Two implementation details stand out in the server-tool docs. Fusion blocks recursive self-invocation with an x-openrouter-fusion-depth header, and partial failures are first-class: some panel models can error while the tool still returns status: "ok" plus surviving responses.
That makes Fusion look less like a novelty router and more like a reusable orchestration primitive. The same docs explicitly position it for research, compare-and-contrast prompts, and expensive-to-be-wrong questions, not for every call.
Mixture of agents
The broader idea was already circulating under other names. Teknium, the creator behind Hermes Agent, said Hermes had previously tried Mixture of Agents as a tool and that models were bad at choosing when to use it, then linked an active Hermes /moa pull request that brings it back as a slash-command preset.
That PR shows a parallel design instinct. According to the GitHub pull request, /moa runs reference models and an aggregator before each main-model iteration, injects private guidance into the normal loop, and works across CLI, dashboard, desktop, and /goal flows.
Jerry Liu, founder of LlamaIndex, gave the sharper market read in Jerry Liu's post: the interesting claim is not just that ensembles can beat one model, but that third parties may be able to build better cost-accuracy curves from mixtures that frontier labs do not directly sell as a single product.
Launch FAQ
The 6/14 FAQ update added three concrete details that were mostly absent from early reaction posts.

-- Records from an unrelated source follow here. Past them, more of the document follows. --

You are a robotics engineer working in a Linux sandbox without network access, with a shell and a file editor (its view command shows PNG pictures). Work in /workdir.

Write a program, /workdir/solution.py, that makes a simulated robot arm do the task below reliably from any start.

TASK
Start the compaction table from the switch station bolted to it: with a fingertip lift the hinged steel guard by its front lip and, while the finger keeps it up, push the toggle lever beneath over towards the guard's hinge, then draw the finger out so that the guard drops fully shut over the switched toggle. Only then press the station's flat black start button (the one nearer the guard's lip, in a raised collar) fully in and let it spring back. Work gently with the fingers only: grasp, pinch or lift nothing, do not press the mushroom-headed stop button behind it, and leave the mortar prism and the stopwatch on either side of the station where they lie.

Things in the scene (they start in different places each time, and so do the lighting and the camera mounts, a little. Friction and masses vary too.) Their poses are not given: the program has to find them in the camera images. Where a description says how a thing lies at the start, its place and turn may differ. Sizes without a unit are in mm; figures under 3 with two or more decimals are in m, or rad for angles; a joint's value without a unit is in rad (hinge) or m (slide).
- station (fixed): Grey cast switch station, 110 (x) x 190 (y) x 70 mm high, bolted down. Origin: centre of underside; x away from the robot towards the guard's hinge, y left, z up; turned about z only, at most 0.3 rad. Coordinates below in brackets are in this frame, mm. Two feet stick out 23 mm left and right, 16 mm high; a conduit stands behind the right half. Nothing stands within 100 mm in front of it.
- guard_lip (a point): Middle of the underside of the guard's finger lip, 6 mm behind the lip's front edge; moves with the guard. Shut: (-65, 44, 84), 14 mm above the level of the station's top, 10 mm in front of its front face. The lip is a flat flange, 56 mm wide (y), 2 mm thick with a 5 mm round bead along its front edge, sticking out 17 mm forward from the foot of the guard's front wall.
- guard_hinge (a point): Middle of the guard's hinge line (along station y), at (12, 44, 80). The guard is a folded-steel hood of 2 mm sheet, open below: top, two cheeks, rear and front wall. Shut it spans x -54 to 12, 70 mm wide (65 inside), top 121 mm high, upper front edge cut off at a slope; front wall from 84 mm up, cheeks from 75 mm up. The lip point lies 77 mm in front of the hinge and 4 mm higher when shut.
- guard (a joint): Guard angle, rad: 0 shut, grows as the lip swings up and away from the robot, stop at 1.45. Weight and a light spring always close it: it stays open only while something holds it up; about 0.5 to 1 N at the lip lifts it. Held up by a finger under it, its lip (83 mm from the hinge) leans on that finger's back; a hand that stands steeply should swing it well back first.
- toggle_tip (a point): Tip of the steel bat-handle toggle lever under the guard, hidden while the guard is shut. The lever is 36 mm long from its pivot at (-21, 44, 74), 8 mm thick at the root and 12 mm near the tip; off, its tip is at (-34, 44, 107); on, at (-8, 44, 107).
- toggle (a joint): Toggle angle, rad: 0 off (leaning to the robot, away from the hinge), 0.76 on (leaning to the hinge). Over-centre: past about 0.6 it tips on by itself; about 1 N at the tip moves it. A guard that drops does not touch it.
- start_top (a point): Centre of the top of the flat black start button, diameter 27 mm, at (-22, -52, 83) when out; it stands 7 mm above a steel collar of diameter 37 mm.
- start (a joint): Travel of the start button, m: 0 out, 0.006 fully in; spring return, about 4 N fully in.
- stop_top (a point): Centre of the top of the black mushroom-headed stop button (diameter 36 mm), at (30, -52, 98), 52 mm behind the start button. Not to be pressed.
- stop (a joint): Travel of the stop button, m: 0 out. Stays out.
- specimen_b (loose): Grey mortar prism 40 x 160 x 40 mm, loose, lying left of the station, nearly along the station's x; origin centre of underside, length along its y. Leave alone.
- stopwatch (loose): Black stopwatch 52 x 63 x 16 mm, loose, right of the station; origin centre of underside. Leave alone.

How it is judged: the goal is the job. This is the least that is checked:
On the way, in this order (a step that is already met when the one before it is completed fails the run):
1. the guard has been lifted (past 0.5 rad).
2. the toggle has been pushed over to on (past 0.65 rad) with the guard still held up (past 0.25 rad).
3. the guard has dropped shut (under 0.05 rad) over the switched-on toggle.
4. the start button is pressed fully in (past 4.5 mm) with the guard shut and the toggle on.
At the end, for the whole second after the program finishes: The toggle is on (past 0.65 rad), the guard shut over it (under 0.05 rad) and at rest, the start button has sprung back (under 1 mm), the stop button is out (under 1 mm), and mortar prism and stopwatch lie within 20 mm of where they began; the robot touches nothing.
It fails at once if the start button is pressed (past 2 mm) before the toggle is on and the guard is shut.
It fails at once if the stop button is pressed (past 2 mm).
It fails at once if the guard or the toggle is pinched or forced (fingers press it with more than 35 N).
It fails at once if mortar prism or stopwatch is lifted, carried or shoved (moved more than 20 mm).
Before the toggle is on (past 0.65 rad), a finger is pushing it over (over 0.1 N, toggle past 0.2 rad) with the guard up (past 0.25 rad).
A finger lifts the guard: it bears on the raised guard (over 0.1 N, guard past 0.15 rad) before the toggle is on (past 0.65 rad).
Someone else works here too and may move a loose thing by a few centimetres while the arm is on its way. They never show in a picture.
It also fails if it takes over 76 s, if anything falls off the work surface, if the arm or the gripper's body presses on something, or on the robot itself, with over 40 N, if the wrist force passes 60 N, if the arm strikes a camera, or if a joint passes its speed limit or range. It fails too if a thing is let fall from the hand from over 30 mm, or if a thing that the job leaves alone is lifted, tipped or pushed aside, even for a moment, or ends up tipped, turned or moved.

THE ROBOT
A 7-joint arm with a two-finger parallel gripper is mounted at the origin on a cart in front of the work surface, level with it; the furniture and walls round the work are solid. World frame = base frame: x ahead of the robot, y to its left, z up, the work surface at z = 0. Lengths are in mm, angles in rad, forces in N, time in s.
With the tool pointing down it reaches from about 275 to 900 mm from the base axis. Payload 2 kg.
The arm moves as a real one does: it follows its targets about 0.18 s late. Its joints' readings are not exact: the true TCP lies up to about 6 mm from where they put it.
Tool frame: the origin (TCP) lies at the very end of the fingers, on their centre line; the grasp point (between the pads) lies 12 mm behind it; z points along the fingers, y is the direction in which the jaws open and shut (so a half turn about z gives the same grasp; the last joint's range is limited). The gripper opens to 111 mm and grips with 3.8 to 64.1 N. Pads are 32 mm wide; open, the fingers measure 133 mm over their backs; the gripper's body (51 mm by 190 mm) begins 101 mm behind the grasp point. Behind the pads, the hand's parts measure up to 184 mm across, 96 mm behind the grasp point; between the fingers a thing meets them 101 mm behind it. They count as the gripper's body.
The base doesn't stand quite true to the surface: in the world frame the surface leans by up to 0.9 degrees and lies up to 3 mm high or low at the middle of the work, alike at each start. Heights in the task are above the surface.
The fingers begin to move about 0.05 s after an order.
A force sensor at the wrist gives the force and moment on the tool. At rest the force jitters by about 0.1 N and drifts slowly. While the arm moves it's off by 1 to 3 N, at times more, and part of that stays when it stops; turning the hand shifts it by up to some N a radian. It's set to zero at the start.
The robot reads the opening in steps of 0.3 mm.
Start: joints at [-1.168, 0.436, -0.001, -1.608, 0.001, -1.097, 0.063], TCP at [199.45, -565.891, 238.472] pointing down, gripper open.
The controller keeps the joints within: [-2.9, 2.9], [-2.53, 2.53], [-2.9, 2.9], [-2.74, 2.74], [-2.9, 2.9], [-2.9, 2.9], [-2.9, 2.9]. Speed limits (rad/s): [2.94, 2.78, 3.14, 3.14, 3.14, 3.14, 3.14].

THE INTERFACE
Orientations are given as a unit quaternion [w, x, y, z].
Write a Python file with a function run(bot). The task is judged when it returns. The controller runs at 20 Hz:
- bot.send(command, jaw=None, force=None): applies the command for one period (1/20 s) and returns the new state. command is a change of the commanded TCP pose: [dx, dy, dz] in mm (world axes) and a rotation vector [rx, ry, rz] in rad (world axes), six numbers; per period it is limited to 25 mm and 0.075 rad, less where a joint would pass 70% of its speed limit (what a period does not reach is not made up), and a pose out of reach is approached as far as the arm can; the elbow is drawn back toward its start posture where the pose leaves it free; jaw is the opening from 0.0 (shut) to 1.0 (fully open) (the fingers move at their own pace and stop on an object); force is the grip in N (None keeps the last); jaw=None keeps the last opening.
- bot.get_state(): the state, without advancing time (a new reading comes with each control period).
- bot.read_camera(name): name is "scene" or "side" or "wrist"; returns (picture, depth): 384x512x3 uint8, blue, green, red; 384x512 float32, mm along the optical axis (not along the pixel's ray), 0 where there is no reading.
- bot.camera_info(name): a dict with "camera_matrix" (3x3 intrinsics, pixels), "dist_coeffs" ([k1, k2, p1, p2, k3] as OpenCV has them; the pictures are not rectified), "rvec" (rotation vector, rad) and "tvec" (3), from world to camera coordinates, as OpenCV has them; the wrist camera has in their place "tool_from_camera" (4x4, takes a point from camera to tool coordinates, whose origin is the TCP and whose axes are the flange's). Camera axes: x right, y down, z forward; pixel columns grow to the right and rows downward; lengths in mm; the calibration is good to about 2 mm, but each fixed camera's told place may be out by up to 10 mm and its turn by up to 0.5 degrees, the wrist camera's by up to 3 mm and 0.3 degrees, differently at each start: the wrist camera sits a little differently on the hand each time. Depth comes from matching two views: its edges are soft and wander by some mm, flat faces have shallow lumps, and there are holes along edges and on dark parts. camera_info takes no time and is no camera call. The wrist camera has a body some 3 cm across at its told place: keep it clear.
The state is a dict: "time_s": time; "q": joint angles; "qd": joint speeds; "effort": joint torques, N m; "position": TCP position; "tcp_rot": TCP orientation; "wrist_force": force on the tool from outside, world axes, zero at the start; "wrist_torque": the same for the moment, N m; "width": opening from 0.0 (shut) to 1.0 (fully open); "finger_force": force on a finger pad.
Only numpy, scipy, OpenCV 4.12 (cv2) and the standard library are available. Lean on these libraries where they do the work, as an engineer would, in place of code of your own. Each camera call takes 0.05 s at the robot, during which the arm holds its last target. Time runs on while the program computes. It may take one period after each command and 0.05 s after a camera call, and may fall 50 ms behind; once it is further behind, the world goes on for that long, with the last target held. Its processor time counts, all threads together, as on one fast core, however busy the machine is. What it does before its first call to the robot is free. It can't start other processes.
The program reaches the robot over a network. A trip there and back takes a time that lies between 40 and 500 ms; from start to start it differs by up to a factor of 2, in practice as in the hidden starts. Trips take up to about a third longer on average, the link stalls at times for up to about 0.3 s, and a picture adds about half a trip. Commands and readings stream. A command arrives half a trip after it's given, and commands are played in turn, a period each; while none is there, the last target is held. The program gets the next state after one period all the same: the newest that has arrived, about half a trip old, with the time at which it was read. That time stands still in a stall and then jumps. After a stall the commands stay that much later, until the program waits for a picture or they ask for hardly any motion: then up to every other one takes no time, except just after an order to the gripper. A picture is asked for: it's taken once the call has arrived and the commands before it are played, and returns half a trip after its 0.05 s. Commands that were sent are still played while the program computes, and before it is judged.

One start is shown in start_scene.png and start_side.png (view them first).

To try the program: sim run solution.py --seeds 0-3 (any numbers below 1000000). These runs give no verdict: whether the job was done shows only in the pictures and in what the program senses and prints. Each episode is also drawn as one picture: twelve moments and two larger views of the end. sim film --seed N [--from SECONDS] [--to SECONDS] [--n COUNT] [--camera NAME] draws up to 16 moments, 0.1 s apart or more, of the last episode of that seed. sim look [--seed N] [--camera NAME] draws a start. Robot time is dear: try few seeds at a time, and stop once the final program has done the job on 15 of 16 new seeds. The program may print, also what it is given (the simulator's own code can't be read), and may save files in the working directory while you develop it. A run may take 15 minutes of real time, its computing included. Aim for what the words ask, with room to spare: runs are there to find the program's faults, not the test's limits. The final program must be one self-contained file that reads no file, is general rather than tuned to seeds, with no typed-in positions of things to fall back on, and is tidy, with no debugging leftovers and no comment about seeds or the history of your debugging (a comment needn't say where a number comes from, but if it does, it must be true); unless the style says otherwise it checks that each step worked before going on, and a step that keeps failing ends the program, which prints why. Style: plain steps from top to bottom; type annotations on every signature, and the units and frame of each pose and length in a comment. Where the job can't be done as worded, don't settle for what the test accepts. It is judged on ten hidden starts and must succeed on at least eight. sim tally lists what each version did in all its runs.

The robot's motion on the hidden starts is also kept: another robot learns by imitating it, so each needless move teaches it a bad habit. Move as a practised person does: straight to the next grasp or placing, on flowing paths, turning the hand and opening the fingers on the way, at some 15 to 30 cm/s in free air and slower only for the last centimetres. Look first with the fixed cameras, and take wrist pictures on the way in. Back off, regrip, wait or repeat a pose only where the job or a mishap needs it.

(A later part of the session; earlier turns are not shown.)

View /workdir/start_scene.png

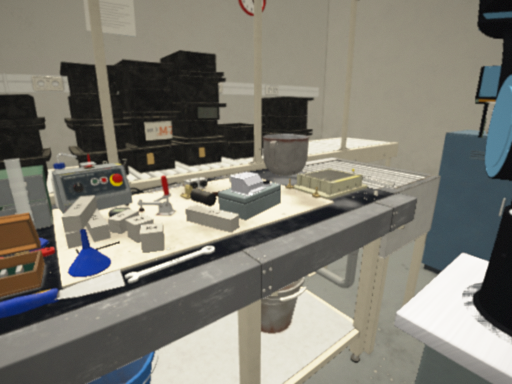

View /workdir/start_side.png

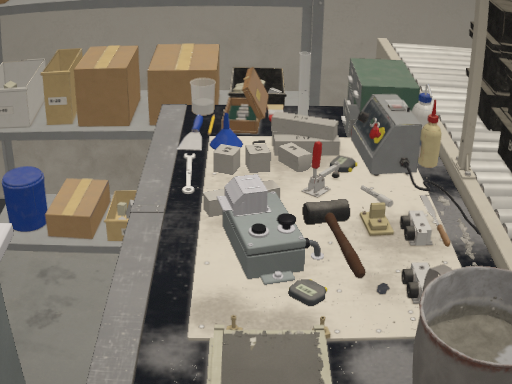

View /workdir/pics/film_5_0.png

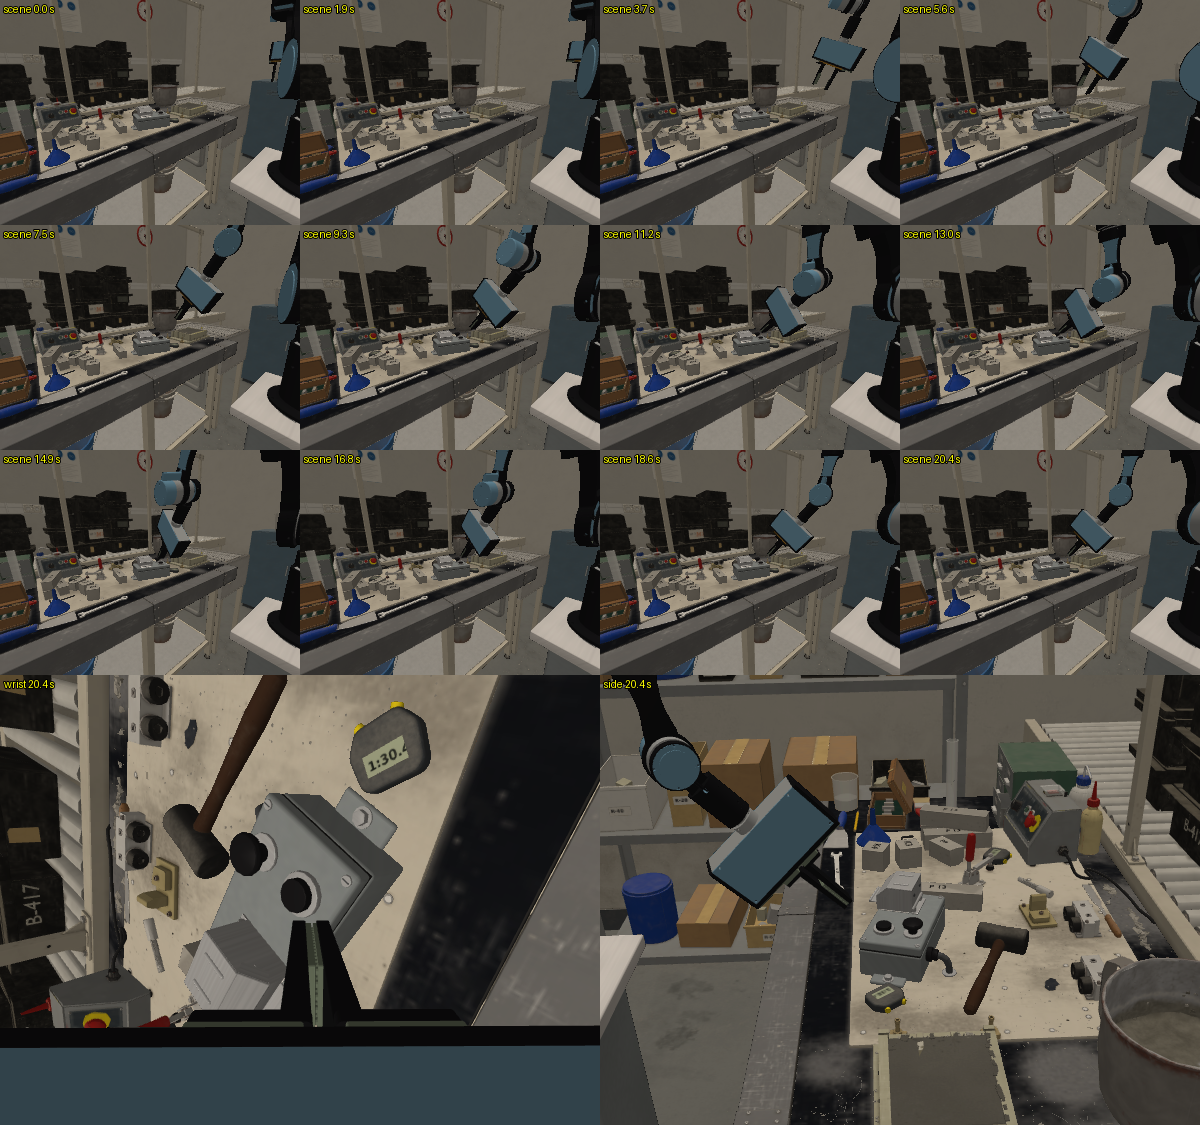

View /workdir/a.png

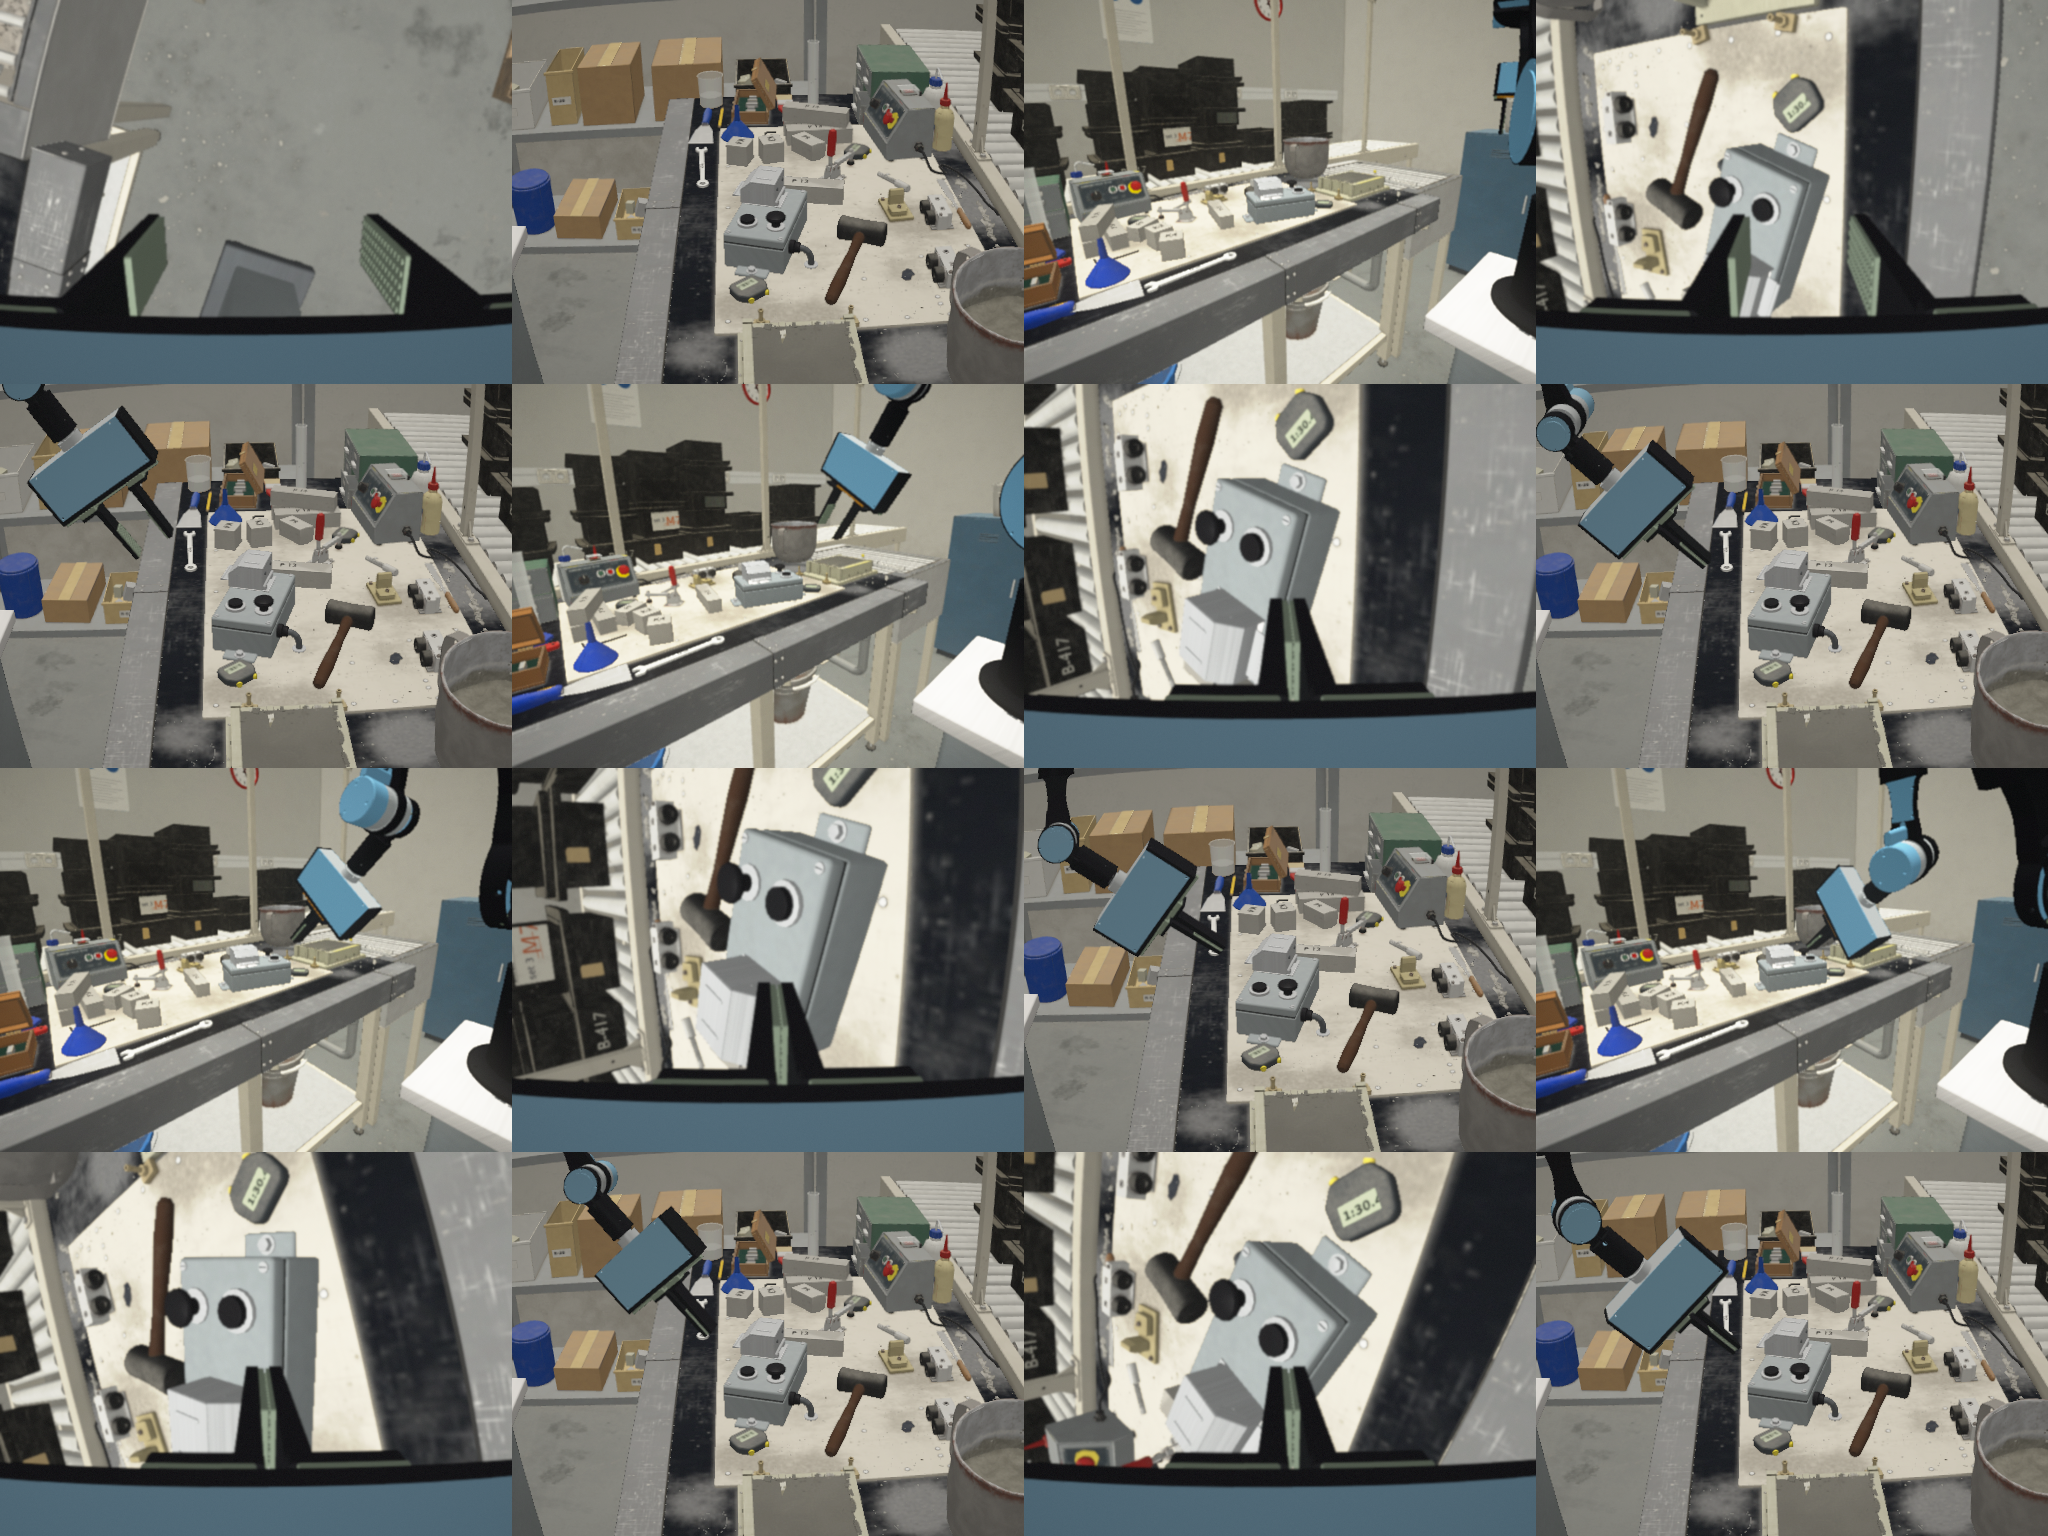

- Fusion is often 2 to 3 times slower when it is actually invoked, because it waits on multiple model runs and then processes the synthesis step.
- OpenRouter says Fusion is not a drop-in coding replacement. Its suggested use is to let a coding model call Fusion selectively for architecture or best-practice research questions.
- The benchmark kept tools constant across solo and panel runs:
openrouter:web_search,openrouter:web_fetch, andopenrouter:bashwere available everywhere.
Those details make the launch easier to read. Fusion is a higher-cost, higher-latency orchestration layer with stronger knobs than the teaser posts suggested, and the company is still sorting out what that means across chat, API, and agent-tool surfaces.